Unglaublich: Vor knapp einer Viertelstunde noch die Hektik und der Lärm der A13 - und jetzt das: Eine Entenmutter mit ihren Kleinen stolziert schnatternd über den Hof; die drei Esel Emma, Benjamin und Janosch liegen im Halbschatten und Kenai, der Hofhund fordert seine Streicheleinheiten von den Besuchern. Im Stallfenster liegt eine Katze, hebt ein Augenlid, stellt fest das nichts Weltbewegendes passiert und döst weiter. So - oder so ähnlich - stellen sich viele Menschen wahrscheinlich das Paradies auf Erden vor. «Ist es ja auch», sagt Mike und fügt bei: «Es will aber jeden Tag neu geschaffen werden.»
Ein Ort zum Innehalten
Achtung vor der Schöpfung
Mike, der gebürtige Bündner aus dem Oberbaselbiet kommend, hat das Anwesen am Flumser Kleinberg vor einigen Jahren gekauft. Hinter dem Kauf stand und steht ein gerütteltes Mass an Empörung über das Bild einer nachhaltigen Schweizer Landwirtschaft. «Die achtet jedoch weder den Boden, noch die Biodiversität, das Wasser, den Menschen und schon gar nicht die Tiere», sagt der selbst ernannte Bio-Bauer. Er schiebt gleich nach: «Das Wohl meiner Tiere steht an oberster Stelle. Auch kann und soll man sie streicheln können, die haben das gerne. Doch das hier ist nicht nur ein Streichelzoo. Für den Eigenbedarf wird hie und da auch ein Tier getötet und verarbeitet. Wer will, darf dabei sein, wenn einem Huhn der Kopf abgeschnitten wird. Auch kann man als Besucher gerne einen Einblick in die bäuerliche Arbeit nehmen. Einer Landbewirtschaftung, wie ich sie verstehe.» Bei Stallarbeiten, beim Heuen oder im Wald dürfen Mike’s Gäste mithelfen. «Ich habe schon etwas zu sagen - eben dass man mit seiner Umwelt anders umgehen soll. Aber ich bin kein Missionar. Ich dränge mich niemandem auf.»
Biken und Wandern
Wer hier hinauf kommt, hat aber auch ohne Hofarbeiten genug Möglichkeiten zum Erleben: Im nahen Wildbach gibts kühlende Bassins, im Wald wachsen Pilze, durch die Region streifen immer wieder Wölfe und an Wander- und Bikewegen fehlt es in den Flumserbergen auch nicht. Die sind wegen dem zunehmend milden Klima oft auch im Winter begeh- und befahrbar. Wer Lust hat, kann bei Mike ein Eseltrekking in die nähere und weitere Umgebung buchen. Und wenn es dann doch Schnee gibt, ist sein Hof auf 800 Metern gelegen ein guter Ausgangspunkt für Schneeschuhwanderungen.

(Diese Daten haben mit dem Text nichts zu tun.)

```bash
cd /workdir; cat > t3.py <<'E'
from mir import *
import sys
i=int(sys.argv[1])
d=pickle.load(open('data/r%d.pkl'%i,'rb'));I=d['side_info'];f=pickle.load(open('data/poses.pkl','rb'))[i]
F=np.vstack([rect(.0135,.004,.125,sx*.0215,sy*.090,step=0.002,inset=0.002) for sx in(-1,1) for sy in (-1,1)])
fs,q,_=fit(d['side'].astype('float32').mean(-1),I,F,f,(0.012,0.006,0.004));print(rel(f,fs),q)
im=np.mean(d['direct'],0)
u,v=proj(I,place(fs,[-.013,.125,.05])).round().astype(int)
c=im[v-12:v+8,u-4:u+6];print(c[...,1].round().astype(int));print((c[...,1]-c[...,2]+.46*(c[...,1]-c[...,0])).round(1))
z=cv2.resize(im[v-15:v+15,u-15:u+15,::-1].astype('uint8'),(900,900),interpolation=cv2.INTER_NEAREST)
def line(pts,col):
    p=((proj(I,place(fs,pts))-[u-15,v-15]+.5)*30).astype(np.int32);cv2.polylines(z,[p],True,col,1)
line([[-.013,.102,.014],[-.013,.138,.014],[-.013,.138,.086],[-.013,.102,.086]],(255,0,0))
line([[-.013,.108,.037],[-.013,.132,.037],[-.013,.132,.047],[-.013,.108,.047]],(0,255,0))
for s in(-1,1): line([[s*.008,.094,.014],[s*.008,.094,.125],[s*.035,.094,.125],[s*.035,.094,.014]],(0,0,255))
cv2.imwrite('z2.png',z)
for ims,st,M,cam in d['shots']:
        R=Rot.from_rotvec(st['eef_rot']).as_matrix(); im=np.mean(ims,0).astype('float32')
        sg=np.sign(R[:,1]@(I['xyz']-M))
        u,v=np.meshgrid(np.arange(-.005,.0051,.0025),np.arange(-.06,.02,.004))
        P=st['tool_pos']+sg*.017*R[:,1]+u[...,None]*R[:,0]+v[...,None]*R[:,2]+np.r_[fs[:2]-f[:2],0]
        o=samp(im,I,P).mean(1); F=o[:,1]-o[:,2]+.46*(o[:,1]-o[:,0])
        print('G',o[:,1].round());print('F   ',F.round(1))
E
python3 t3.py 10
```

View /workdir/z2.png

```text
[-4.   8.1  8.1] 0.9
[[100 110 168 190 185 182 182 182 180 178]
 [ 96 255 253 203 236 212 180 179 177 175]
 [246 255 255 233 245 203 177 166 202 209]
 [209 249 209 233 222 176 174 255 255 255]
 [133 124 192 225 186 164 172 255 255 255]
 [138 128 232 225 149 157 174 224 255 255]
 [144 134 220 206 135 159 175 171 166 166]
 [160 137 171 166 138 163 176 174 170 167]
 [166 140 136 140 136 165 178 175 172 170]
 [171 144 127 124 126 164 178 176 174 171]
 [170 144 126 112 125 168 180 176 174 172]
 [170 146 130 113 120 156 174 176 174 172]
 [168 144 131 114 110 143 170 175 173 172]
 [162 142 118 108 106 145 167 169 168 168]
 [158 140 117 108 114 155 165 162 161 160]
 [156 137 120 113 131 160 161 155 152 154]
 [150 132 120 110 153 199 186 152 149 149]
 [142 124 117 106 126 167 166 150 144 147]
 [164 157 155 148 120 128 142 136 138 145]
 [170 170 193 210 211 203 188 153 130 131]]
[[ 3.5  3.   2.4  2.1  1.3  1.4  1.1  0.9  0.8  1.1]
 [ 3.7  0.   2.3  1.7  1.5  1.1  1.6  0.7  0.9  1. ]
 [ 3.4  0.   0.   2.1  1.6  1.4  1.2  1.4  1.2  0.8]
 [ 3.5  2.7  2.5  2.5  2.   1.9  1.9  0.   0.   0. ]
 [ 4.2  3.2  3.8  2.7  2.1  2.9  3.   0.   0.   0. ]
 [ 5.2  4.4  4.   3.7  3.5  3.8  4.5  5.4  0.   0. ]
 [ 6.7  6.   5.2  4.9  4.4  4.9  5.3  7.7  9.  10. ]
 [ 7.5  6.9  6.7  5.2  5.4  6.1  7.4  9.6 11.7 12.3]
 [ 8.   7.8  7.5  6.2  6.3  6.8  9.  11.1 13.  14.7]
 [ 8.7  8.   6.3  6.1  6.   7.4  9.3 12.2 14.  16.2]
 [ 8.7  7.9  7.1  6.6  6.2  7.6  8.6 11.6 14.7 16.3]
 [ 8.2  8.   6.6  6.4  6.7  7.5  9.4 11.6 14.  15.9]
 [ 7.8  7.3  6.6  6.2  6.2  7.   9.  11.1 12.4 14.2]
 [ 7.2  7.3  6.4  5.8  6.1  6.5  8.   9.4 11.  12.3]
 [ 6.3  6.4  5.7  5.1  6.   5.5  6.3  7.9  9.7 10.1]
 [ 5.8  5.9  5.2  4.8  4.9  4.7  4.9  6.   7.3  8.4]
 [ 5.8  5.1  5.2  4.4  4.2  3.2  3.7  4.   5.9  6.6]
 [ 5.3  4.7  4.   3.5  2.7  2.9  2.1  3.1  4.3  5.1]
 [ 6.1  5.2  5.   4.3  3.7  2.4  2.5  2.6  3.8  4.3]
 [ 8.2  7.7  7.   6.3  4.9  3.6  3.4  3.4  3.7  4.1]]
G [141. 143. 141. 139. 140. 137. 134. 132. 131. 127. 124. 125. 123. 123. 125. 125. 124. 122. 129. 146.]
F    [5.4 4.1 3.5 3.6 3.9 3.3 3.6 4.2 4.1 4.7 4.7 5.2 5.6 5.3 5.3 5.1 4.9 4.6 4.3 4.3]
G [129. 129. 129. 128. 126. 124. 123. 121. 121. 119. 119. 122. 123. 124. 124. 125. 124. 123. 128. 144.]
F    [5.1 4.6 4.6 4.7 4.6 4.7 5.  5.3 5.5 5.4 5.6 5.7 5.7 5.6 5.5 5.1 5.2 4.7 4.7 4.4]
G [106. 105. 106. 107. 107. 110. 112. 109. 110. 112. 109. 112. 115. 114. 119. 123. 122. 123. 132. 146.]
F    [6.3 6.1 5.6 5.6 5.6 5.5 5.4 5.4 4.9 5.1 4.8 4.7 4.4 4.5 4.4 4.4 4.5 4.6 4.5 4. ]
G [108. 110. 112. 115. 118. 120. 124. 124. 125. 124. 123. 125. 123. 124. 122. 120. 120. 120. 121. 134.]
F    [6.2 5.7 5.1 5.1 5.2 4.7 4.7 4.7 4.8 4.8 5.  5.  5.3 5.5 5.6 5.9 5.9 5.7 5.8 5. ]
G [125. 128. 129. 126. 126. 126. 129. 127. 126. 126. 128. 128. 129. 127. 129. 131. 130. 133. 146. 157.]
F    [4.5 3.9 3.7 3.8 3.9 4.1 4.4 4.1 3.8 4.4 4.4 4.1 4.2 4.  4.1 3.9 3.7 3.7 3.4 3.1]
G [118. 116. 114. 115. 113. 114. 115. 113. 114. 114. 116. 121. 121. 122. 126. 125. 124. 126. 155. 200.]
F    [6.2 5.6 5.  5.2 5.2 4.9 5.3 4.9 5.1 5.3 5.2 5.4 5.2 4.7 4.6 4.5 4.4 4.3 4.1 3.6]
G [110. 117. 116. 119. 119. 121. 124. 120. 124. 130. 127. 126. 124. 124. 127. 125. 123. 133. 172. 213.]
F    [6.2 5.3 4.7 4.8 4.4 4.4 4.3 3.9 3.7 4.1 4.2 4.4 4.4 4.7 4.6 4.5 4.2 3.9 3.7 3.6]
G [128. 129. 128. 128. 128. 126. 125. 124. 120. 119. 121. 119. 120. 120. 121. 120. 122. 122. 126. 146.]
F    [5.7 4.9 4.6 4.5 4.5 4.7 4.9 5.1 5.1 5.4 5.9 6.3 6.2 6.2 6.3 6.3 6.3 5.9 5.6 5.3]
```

Auch wer einmal erfahren will, wie man früher geholzt hat, ist bei Mike richtig. Der grossgewachsene Mann weiss noch, wie es beim Handholzen mit Hobelzahnsäge und Beil zugeht. Und er gibt das Wissen in Kursen weiter. Wer lieber weniger arbeitet – oder auch gar nicht - , sich dafür aber mit Ansichten und Einsichten herumschlägt, schaut am besten am Feierabend bei Mike’s Haus für einen Schlummertrunk vorbei. Seinen Tag beendet der ruhig und überlegt redende Mann gerne auf einem nahen Felsen jeweils mit einem seiner Musikinstrumente.
Kraftort mit Suchtpotential
Das Heimwesen dieses sehr naturverbundenen Menschen ist ein eigentlicher Kraftort, eingebettet in Verrucano-Felsen mit Gärten, Heutristen, Wildhecken und anderen Raritäten. «Alleine in meinen vier Hektaren Wald wachsen 20 verschiedene Baumarten», sagt der gelernte Forstwart. Ob es nun Mike mit seinem herben Charme, die überaus friedliche Tierschar oder eben der Kraftort an und für sich oder alles zusammen ist: Über dem Gebiet liegt ein Zauber. Wer diesen Zauber spüren kann, kommt nicht mehr los davon, hat Mike erfahren. «Viele Besucher sind schon zum zweiten oder dritten Mal da und es haben sich auch Freundschaften entwickelt.»
Der Nomady-Platz versteckt sich hinter einem Felsrücken. Wenn die Nacht hereinfällt, die Churfirsten über dem Walensee im Abendlicht rot leuchten, die Verrucano-Felsen die gespeicherte Tageshitze abgeben, dann ist das einfach ... magisch.